Erica Hartman, Northwestern University
Treatment without side effects
To explore potential phage therapies, researchers identify or modify an existing virus to selectively target a bacterial infection without disrupting the rest of the body. Ideally, scientists could one day develop a phage therapeutic to infect a specific bacterium and design “à la carte” therapeutics with specific characteristics and properties to treat individual infections.
“What’s powerful about phage is that it can be very specific in a way that antibiotics aren’t,” Hartman said. “If you take an antibiotic for a sinus infection, for example, it disrupts your entire gastrointestinal tract. A phage therapy can be designed to affect only the infection.”
While other researchers have investigated phage therapy, almost all studied have focused on using phages to infect. Escherichia coli. Hartman, however, decided to focus P. aeruginosa, one of the five deadliest human pathogens. Especially dangerous for those with low immunity. P. aeruginosa It is a major cause of nosocomial infections, often infecting burn or surgical wounds in people with cystic fibrosis, as well as patients with lung disease.

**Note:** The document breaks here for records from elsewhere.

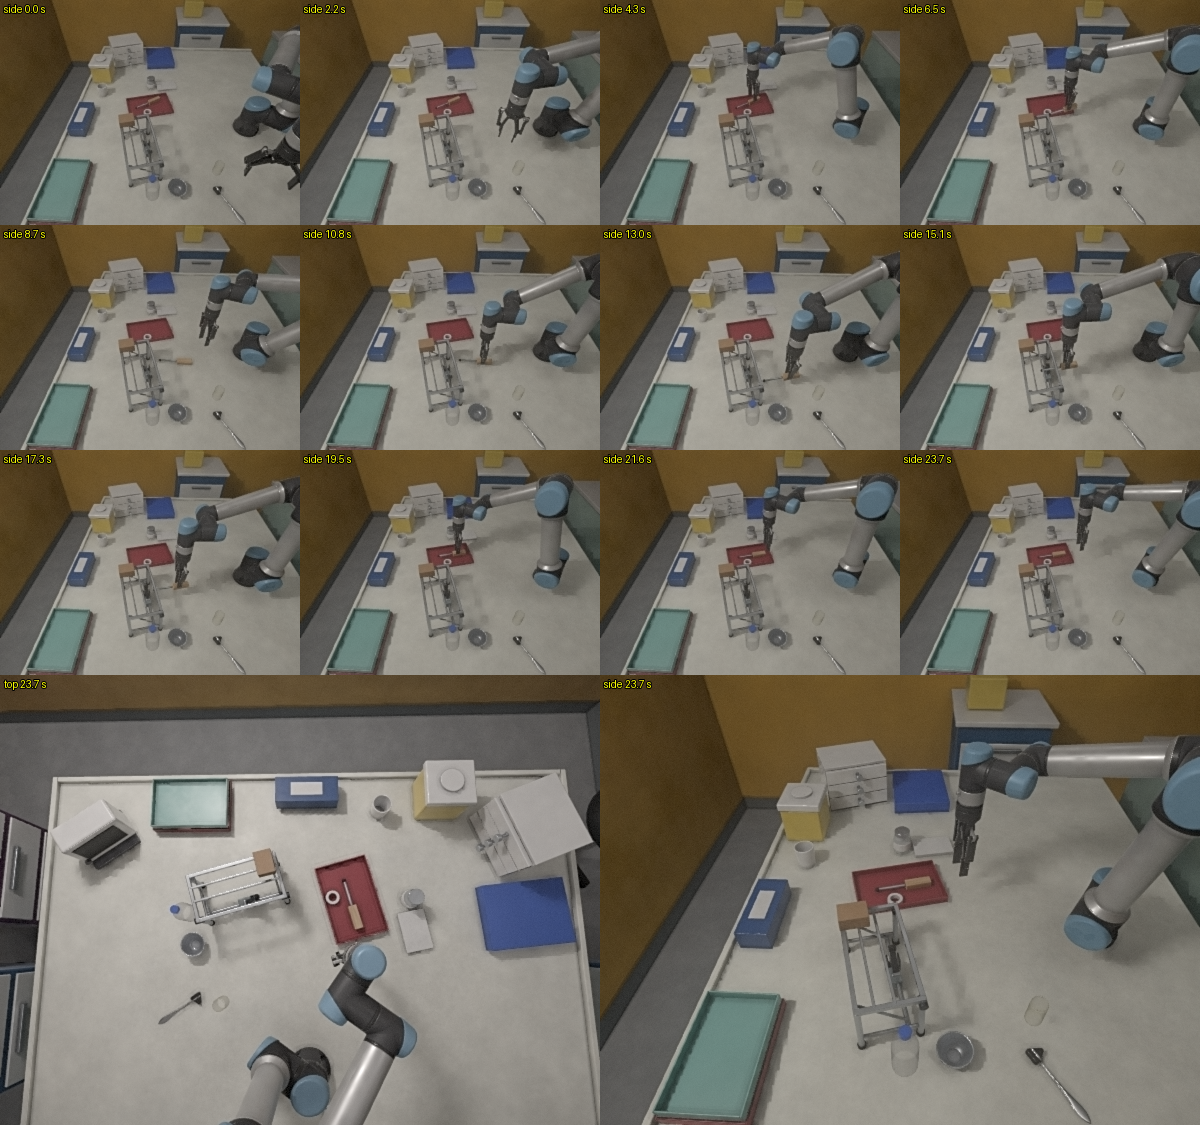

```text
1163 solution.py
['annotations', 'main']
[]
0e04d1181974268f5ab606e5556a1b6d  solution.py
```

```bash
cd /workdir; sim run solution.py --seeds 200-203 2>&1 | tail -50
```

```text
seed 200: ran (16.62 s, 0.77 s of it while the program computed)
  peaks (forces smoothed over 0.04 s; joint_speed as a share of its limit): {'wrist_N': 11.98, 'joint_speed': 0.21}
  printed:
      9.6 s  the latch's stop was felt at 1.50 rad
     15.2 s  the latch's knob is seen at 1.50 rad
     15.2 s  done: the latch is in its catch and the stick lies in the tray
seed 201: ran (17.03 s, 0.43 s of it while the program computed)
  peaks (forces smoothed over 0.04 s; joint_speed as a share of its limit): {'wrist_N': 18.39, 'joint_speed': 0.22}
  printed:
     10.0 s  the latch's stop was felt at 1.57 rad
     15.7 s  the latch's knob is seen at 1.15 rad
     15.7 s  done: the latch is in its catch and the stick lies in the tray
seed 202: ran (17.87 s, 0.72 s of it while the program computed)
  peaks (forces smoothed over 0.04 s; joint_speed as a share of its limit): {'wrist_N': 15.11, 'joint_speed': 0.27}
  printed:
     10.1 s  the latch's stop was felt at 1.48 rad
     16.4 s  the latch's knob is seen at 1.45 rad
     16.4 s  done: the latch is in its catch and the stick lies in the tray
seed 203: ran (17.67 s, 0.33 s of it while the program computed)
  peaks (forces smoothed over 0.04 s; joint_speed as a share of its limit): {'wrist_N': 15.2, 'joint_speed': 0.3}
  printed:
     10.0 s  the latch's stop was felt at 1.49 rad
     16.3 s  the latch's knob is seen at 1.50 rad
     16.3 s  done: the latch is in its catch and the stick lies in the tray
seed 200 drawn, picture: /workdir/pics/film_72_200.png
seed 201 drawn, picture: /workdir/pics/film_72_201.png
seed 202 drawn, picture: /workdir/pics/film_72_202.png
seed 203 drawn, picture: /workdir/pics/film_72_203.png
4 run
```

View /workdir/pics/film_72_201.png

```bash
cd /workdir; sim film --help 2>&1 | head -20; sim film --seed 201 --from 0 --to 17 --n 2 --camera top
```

“It’s a high-priority, multi-drug-resistant pathogen that a lot of people are really concerned about,” Hartman said. “It is highly drug resistant, so there is an urgent need to develop alternative therapeutics.”

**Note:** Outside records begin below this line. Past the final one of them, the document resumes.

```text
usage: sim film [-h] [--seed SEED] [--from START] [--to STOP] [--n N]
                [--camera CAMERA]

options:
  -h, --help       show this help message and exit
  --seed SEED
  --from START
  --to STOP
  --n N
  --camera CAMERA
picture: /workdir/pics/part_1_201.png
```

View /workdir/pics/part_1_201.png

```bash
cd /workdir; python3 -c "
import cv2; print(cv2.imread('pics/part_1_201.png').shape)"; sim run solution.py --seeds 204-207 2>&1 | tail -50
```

Simulating infection, bypassing defenses
In the study, Hartman and his team began P. aeruginosa Bacteria and purified DNA from different phages. Then, they use electroporation -; A technique that delivers short, high-voltage pulses of electricity -; To make temporary holes in the outer cell of bacteria. Through these pores, the phage DNA enters the bacteria to mimic the process of infection.
In some cases, bacteria recognize the DNA as a foreign object and destroy the DNA to protect themselves. But after using synthetic biology to optimize the process, Hartmann’s team was able to knock out the bacteria’s antiviral defense system. In this case, the DNA successfully carries the information into the cell, causing the virus to kill the bacteria.
“Where we’ve had success, you’ll see black spots on the bacteria,” Hartman said. “This is where the viruses burst out of the cell and kill all the bacteria.”
After this success, Hartmann’s team introduced DNA from two more phages that were naturally unable to infect their strain. P. aeruginosa. Yet again, the process worked.
Phage production in a cell
Not only did the phage kill the bacteria, the bacteria released billions more phages. These phages can then be used to kill other bacteria, such as those that cause infections.
Next, Hartmann plans to continue modifying phage DNA to optimize potential therapies. For now, his team is studying the expelled phages P. aeruginosa.
“This is an important part of developing phage therapy,” he said. “We can study our phages to see which ones to develop and eventually mass-produce them as therapeutics.”
The research, supported by the Walder Foundation, the National Science Foundation and the National Institutes of Health, is titled “A Synthetic Biology Approach to Assemble and Reboot Clinically Relevant Pseudomonas aeruginosa Tailed Phage.”
Ipaucha, T., etc (2024) A Synthetic Biology Approach to Assemble and Reboot Clinically Relevant Pseudomonas aeruginosa Tailed Phages. Microbiology Spectrum. doi.org/10.1128/spectrum.02897-23.